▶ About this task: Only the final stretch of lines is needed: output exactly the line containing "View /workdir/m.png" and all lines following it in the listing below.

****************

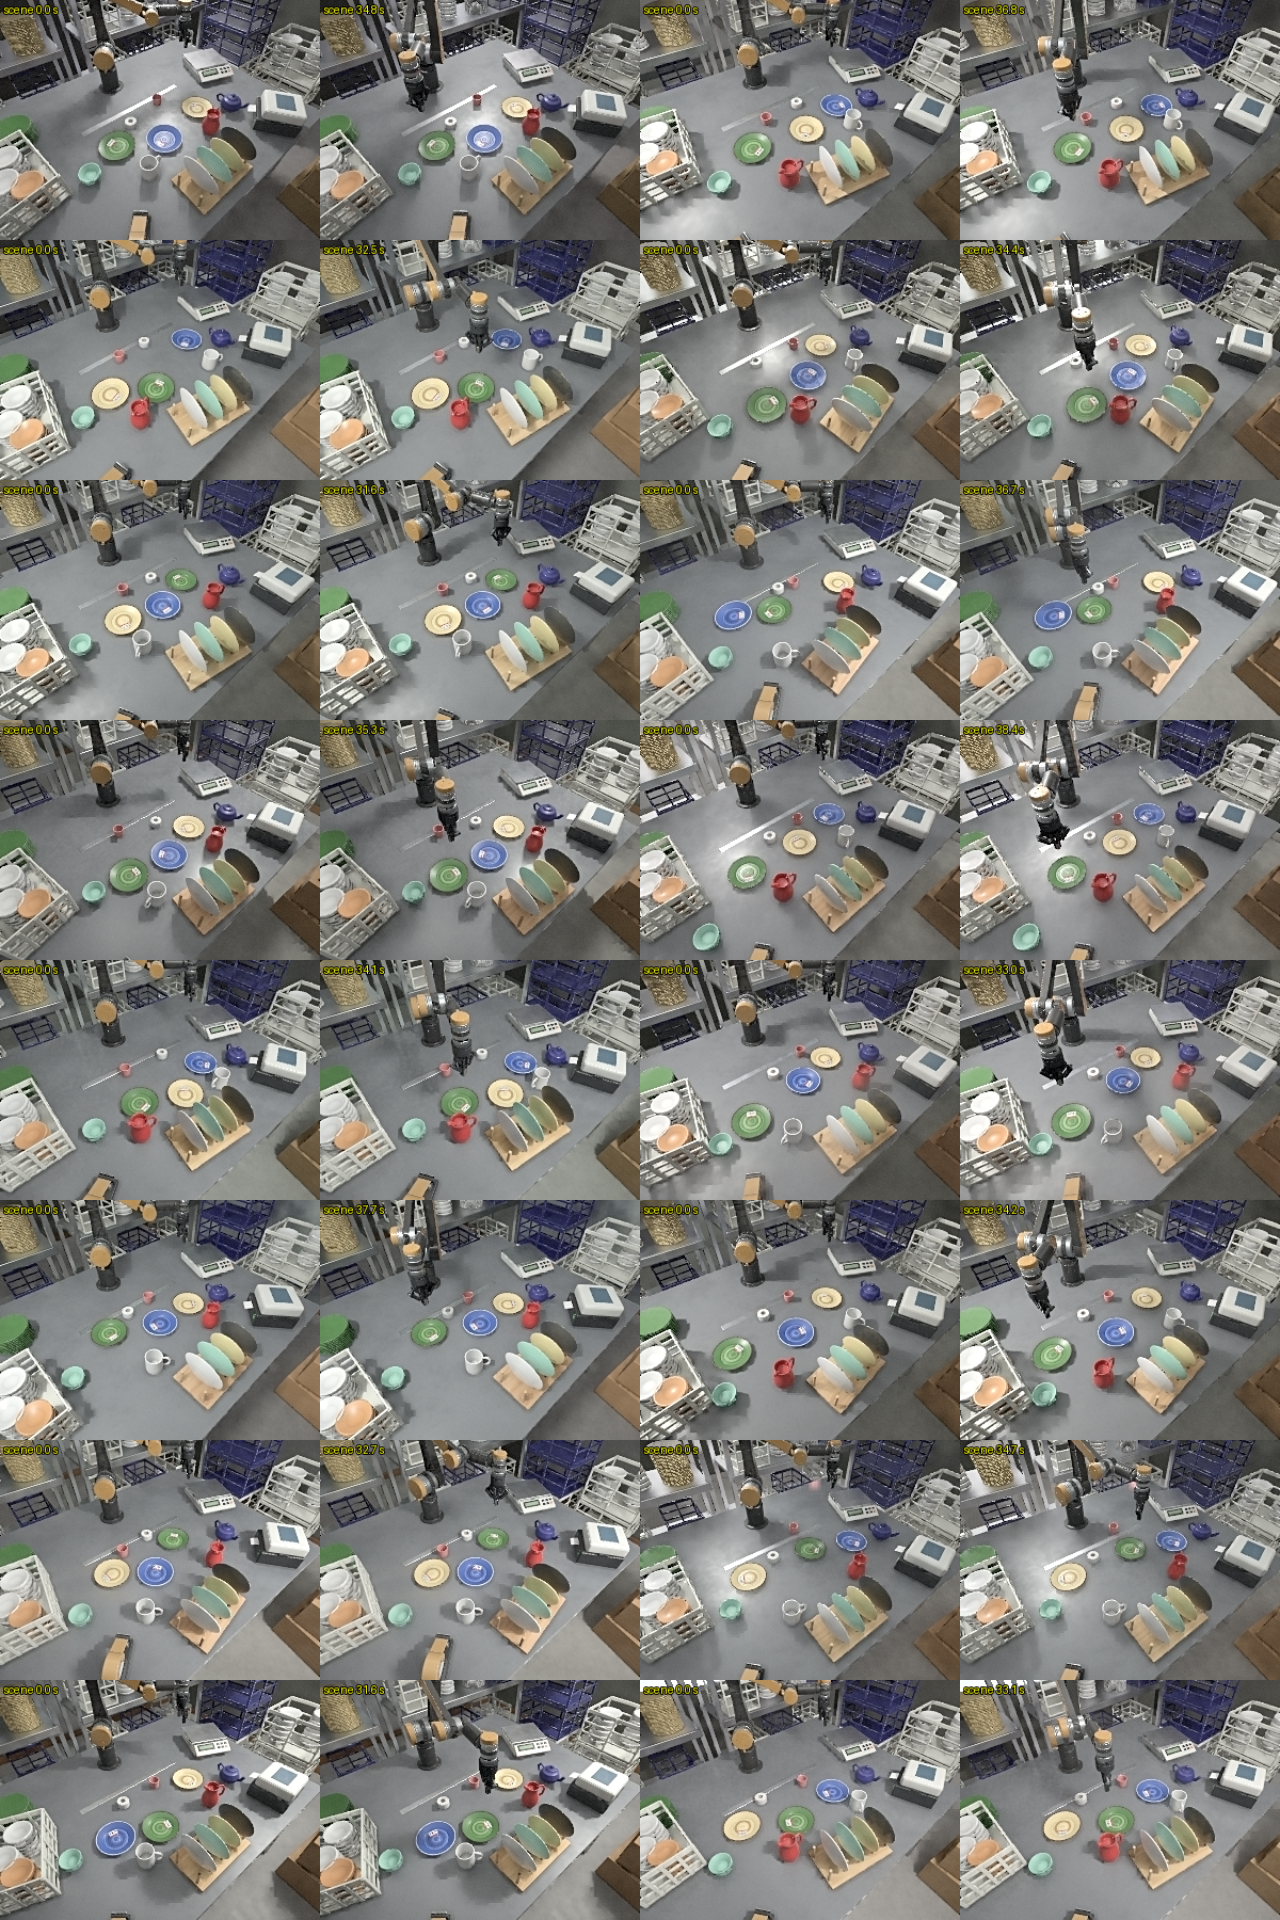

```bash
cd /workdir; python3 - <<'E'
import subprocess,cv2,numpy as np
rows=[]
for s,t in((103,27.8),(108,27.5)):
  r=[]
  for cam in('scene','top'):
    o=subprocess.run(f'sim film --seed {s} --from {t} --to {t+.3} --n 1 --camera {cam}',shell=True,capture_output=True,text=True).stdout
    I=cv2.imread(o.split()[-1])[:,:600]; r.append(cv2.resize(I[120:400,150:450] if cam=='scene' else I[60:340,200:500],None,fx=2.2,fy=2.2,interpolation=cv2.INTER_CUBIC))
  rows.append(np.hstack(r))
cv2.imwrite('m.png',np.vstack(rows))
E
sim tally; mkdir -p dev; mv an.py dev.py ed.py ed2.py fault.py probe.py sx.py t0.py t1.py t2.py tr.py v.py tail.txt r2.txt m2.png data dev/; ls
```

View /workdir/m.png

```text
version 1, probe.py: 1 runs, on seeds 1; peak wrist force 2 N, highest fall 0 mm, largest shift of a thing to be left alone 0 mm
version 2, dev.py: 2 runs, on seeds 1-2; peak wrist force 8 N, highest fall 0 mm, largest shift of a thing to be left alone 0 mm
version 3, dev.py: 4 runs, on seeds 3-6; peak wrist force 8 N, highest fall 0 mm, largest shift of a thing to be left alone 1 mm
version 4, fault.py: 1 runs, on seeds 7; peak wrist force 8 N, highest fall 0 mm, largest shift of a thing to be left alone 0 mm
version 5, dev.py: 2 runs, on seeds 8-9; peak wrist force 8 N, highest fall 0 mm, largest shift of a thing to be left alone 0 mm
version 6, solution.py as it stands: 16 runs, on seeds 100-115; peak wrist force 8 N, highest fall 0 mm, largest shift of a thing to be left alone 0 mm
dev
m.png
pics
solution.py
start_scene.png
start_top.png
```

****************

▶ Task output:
View /workdir/m.png

```text
version 1, probe.py: 1 runs, on seeds 1; peak wrist force 2 N, highest fall 0 mm, largest shift of a thing to be left alone 0 mm
version 2, dev.py: 2 runs, on seeds 1-2; peak wrist force 8 N, highest fall 0 mm, largest shift of a thing to be left alone 0 mm
version 3, dev.py: 4 runs, on seeds 3-6; peak wrist force 8 N, highest fall 0 mm, largest shift of a thing to be left alone 1 mm
version 4, fault.py: 1 runs, on seeds 7; peak wrist force 8 N, highest fall 0 mm, largest shift of a thing to be left alone 0 mm
version 5, dev.py: 2 runs, on seeds 8-9; peak wrist force 8 N, highest fall 0 mm, largest shift of a thing to be left alone 0 mm
version 6, solution.py as it stands: 16 runs, on seeds 100-115; peak wrist force 8 N, highest fall 0 mm, largest shift of a thing to be left alone 0 mm
dev
m.png
pics
solution.py
start_scene.png
start_top.png
```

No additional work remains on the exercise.